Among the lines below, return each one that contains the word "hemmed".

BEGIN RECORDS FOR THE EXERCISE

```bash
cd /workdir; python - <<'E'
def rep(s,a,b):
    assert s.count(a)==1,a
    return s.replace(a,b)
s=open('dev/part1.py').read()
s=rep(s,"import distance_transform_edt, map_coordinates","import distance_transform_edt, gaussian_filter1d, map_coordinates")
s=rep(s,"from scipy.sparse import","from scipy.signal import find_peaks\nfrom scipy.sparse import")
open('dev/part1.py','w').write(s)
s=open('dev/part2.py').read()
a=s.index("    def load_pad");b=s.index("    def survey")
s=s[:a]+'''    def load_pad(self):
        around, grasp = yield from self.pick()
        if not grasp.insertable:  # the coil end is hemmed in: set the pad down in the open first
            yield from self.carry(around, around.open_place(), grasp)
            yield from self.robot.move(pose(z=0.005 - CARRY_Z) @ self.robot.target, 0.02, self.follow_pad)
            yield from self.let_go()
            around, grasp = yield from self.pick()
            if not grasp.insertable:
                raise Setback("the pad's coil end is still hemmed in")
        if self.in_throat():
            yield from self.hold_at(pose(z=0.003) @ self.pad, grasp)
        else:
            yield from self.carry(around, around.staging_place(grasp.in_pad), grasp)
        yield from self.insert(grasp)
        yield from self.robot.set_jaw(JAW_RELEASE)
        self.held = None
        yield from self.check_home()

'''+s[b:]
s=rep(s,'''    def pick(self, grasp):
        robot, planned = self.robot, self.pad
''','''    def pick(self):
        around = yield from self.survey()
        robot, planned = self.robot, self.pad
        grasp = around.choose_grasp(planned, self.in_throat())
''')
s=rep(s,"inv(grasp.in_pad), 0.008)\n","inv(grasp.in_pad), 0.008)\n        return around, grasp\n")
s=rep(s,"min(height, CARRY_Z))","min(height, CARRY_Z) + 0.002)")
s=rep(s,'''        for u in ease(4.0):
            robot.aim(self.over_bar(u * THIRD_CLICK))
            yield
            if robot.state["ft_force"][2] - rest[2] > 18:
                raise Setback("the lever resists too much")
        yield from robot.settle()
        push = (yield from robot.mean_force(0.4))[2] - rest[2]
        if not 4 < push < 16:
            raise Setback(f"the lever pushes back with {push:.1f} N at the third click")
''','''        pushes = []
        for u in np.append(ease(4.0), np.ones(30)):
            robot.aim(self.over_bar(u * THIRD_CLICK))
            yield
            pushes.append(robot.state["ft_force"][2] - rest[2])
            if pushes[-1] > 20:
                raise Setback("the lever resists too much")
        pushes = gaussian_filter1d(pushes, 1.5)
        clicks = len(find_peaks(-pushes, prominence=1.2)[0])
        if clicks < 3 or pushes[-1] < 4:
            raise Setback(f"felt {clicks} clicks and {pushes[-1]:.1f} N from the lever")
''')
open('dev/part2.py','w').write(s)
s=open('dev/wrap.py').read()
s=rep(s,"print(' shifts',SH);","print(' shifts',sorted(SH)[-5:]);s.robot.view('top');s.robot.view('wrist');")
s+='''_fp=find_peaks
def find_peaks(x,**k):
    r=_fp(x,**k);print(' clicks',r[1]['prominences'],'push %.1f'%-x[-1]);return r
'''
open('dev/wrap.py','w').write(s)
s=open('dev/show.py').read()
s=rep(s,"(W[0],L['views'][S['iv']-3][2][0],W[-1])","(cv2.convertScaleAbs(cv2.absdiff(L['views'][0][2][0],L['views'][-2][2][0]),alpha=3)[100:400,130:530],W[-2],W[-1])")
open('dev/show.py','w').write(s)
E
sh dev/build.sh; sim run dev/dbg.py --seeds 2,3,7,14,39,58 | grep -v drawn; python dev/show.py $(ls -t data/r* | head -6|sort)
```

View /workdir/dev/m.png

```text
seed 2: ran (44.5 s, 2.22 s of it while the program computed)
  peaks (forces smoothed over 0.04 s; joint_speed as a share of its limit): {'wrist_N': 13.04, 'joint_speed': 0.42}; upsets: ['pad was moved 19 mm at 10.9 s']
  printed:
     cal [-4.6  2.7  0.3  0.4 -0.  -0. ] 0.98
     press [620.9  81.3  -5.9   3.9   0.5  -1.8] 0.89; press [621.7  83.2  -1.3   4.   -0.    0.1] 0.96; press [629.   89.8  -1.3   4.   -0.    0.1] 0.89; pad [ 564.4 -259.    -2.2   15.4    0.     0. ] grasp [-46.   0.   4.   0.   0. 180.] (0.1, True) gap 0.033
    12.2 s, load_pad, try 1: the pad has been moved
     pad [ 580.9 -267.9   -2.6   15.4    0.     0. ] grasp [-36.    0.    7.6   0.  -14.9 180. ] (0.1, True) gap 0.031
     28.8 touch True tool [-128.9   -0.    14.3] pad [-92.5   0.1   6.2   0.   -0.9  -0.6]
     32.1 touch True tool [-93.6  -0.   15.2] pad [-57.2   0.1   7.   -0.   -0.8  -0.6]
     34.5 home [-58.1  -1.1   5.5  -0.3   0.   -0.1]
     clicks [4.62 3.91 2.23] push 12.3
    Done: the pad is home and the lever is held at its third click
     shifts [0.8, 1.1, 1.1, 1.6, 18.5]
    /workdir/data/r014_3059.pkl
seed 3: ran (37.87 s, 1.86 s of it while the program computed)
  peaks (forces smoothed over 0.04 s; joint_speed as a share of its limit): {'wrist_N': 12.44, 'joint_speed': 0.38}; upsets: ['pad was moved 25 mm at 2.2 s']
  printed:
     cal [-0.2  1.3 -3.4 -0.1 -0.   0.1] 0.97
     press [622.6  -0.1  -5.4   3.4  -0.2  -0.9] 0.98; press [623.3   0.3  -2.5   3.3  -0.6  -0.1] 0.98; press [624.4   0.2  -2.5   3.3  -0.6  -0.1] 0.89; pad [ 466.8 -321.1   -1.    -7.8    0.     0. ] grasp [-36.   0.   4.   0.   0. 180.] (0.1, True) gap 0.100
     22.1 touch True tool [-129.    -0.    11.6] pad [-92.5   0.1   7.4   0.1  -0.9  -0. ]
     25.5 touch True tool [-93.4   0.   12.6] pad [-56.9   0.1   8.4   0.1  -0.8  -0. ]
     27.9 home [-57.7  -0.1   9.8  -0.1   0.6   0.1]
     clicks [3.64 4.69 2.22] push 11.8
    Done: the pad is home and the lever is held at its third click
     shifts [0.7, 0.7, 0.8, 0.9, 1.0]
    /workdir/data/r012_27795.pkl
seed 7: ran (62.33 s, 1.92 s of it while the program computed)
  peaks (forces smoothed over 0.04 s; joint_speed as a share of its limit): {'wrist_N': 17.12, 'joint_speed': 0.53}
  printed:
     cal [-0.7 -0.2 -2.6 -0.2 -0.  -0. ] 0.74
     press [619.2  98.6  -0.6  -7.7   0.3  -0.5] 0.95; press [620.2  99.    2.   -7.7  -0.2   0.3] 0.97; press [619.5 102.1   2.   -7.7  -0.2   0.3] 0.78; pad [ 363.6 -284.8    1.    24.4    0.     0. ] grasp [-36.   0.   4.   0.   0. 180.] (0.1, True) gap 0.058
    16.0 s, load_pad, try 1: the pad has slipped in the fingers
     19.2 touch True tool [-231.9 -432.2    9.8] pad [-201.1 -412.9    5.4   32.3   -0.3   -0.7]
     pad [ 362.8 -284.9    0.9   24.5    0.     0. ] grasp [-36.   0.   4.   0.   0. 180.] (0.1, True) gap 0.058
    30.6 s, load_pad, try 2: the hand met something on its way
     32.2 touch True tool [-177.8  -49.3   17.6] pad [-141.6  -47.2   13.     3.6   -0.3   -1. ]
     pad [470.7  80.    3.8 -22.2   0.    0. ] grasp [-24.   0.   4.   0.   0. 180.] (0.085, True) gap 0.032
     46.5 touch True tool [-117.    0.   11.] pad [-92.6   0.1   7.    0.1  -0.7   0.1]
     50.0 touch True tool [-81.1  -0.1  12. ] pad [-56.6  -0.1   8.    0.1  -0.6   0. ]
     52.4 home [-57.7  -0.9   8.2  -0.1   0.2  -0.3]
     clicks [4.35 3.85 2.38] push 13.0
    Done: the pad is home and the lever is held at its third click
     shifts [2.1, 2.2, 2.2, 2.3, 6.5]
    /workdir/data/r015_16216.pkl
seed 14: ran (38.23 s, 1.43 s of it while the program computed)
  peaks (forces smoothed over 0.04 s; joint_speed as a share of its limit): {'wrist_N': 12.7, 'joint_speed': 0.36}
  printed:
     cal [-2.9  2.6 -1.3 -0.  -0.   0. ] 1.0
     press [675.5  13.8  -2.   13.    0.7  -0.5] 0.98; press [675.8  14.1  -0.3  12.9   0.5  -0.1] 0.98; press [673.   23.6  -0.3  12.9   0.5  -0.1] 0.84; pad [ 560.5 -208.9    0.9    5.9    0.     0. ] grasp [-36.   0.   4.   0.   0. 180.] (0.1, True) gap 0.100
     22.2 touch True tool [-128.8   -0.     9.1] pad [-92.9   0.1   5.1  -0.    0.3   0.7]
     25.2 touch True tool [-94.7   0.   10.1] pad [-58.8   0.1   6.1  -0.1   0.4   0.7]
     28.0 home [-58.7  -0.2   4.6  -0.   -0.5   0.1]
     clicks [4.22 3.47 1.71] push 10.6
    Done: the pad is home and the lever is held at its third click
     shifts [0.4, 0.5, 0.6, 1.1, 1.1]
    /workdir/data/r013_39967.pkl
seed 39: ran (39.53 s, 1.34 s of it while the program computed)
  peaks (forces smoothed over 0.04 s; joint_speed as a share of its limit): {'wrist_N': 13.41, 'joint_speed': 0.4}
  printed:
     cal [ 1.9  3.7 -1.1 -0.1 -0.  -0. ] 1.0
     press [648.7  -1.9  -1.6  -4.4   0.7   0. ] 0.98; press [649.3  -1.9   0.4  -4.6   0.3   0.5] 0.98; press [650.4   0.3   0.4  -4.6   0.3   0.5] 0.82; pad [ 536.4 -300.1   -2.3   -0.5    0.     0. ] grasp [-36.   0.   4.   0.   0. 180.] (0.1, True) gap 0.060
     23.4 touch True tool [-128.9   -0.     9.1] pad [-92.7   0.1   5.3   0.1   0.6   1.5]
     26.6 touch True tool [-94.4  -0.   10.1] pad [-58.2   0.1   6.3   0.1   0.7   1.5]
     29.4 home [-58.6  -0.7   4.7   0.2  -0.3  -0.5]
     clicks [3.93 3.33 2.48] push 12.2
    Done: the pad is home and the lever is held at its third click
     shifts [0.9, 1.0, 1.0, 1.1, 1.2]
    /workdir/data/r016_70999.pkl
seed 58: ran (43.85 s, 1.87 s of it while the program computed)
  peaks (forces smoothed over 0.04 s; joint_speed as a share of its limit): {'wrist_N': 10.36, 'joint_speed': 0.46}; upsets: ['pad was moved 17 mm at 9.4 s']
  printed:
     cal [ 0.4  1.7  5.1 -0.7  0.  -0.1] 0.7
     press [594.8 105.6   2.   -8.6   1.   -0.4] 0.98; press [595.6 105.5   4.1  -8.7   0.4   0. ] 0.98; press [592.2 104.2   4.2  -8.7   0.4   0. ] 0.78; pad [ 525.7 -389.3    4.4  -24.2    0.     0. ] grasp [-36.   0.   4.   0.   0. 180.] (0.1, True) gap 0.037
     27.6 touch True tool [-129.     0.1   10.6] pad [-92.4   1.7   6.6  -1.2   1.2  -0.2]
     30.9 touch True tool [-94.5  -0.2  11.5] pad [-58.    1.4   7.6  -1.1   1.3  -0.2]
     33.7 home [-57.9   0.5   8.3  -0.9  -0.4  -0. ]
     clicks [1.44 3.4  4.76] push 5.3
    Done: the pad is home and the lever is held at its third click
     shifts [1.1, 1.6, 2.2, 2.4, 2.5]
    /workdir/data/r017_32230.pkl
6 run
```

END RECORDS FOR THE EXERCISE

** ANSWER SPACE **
        if not grasp.insertable:  # the coil end is hemmed in: set the pad down in the open first
                raise Setback("the pad's coil end is still hemmed in")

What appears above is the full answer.